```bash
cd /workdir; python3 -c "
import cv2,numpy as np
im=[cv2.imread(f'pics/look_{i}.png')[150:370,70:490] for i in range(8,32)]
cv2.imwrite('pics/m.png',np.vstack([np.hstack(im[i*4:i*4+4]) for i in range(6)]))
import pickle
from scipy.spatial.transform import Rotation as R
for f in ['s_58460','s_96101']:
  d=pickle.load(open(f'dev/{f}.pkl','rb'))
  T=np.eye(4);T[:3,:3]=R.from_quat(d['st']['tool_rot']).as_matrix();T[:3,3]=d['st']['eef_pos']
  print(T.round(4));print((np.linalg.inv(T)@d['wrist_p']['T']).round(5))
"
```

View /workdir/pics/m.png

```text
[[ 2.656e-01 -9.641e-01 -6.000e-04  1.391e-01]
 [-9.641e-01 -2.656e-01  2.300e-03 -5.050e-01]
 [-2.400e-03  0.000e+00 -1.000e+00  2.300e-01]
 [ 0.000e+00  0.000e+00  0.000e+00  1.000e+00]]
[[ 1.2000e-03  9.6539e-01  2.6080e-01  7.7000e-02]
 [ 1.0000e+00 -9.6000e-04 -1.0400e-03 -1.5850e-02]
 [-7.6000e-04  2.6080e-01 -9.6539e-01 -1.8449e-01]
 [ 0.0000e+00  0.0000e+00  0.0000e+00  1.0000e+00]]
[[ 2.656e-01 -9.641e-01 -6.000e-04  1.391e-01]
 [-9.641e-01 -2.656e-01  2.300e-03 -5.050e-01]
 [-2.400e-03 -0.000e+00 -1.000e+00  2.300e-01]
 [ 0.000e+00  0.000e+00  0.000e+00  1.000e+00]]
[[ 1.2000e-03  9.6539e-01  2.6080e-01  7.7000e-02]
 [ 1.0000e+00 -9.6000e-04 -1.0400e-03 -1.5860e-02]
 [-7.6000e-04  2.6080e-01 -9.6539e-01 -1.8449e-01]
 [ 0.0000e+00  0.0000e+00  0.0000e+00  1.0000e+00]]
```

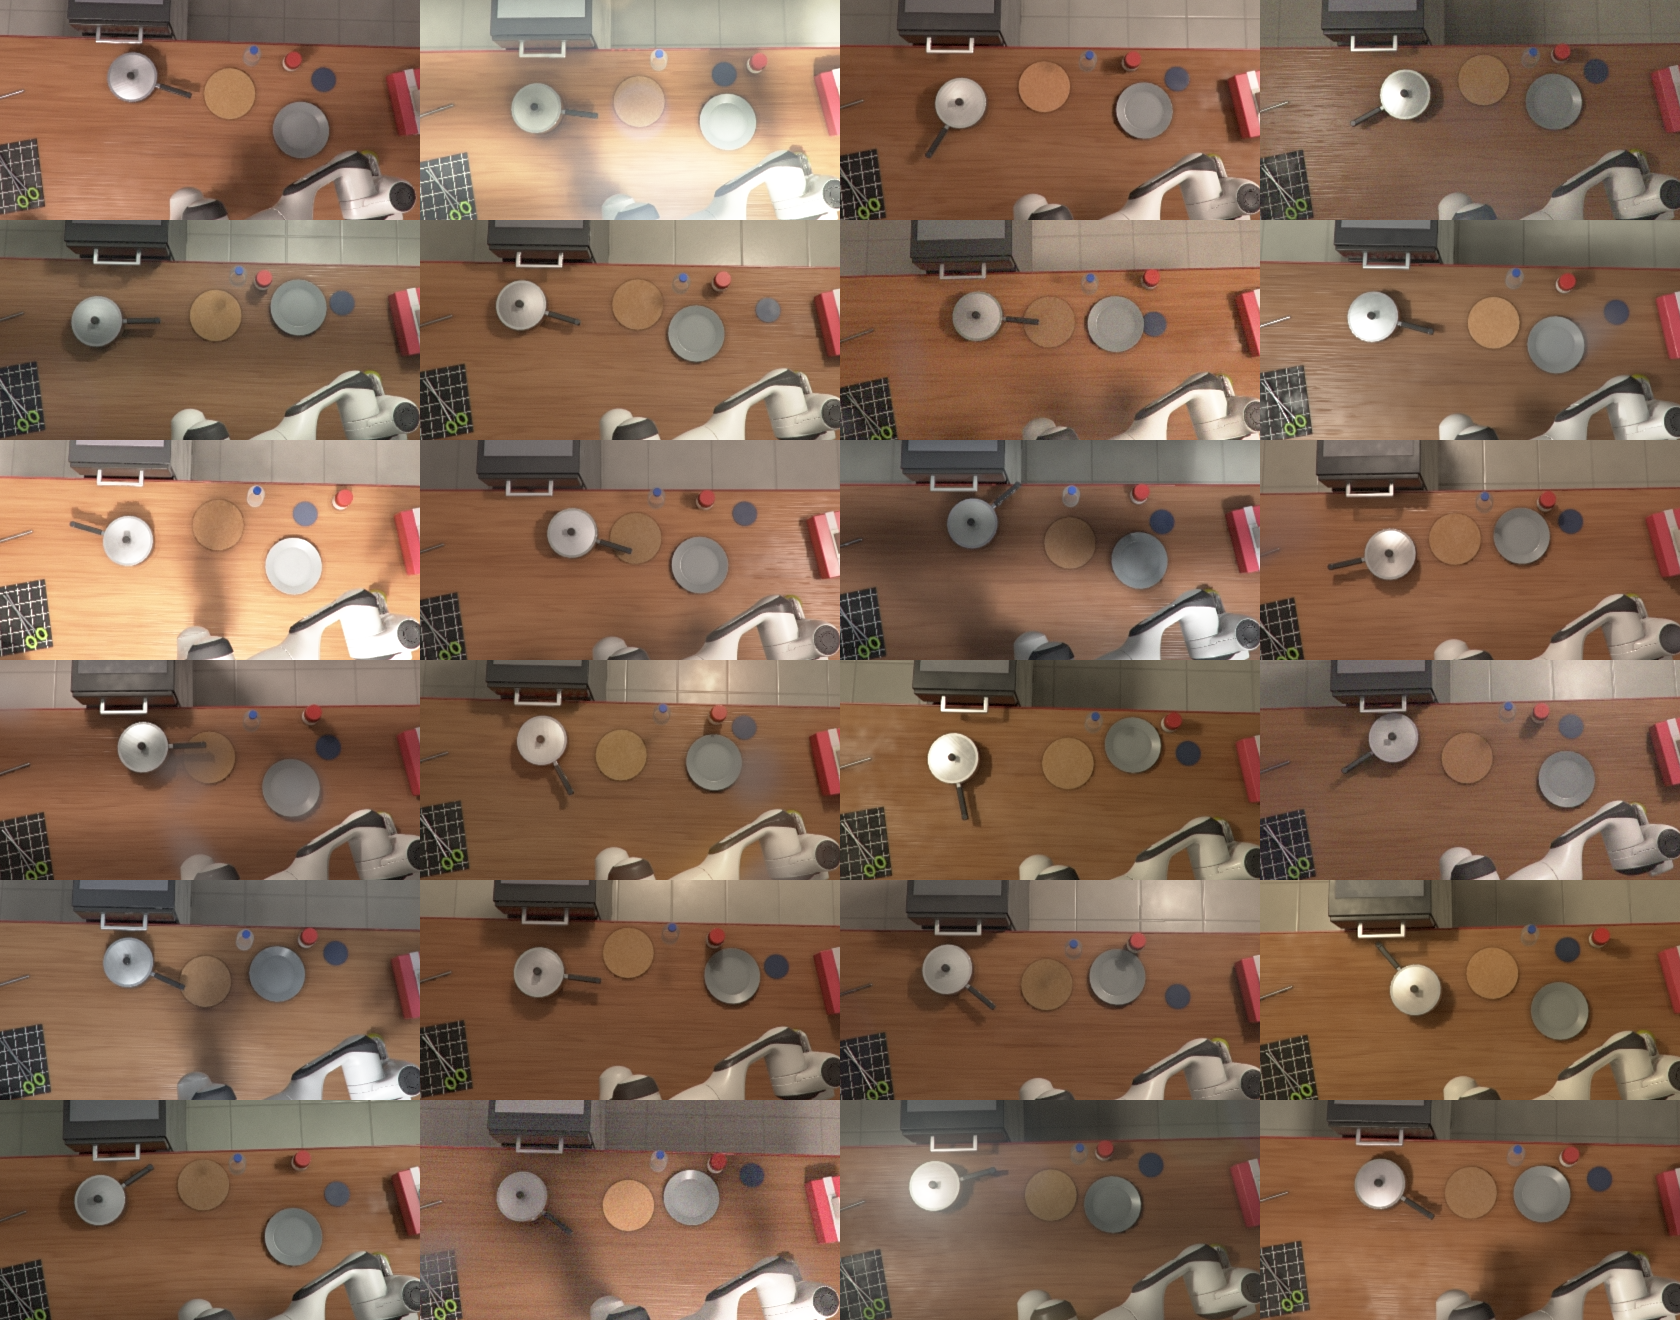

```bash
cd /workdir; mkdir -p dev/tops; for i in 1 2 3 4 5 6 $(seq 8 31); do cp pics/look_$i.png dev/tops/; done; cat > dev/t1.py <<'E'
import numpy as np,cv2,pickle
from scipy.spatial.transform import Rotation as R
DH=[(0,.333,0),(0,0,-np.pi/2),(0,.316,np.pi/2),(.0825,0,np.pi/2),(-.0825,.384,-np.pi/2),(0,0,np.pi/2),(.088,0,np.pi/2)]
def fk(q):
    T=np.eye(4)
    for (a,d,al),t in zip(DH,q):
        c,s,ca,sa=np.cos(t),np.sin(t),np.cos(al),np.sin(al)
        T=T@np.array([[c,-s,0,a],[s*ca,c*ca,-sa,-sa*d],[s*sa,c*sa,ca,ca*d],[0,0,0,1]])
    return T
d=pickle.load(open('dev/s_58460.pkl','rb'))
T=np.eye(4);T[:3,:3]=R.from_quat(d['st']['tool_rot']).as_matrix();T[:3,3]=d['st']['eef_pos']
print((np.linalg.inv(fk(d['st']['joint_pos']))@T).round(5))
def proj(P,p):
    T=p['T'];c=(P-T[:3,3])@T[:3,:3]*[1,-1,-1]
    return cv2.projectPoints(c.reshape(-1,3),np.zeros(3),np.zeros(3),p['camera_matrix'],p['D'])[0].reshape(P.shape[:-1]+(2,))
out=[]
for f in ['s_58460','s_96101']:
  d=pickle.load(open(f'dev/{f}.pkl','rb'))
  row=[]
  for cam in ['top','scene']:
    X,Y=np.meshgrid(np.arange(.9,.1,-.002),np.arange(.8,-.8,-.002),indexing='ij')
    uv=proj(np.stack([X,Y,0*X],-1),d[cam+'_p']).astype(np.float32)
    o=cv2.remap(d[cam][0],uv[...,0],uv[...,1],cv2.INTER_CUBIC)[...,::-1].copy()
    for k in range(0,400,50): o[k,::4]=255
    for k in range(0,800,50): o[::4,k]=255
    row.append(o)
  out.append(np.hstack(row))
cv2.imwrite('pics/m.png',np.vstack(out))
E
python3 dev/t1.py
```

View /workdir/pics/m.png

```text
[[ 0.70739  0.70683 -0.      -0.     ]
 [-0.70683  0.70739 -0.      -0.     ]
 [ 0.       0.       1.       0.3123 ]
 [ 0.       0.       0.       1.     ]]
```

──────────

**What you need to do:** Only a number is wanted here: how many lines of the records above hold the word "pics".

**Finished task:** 6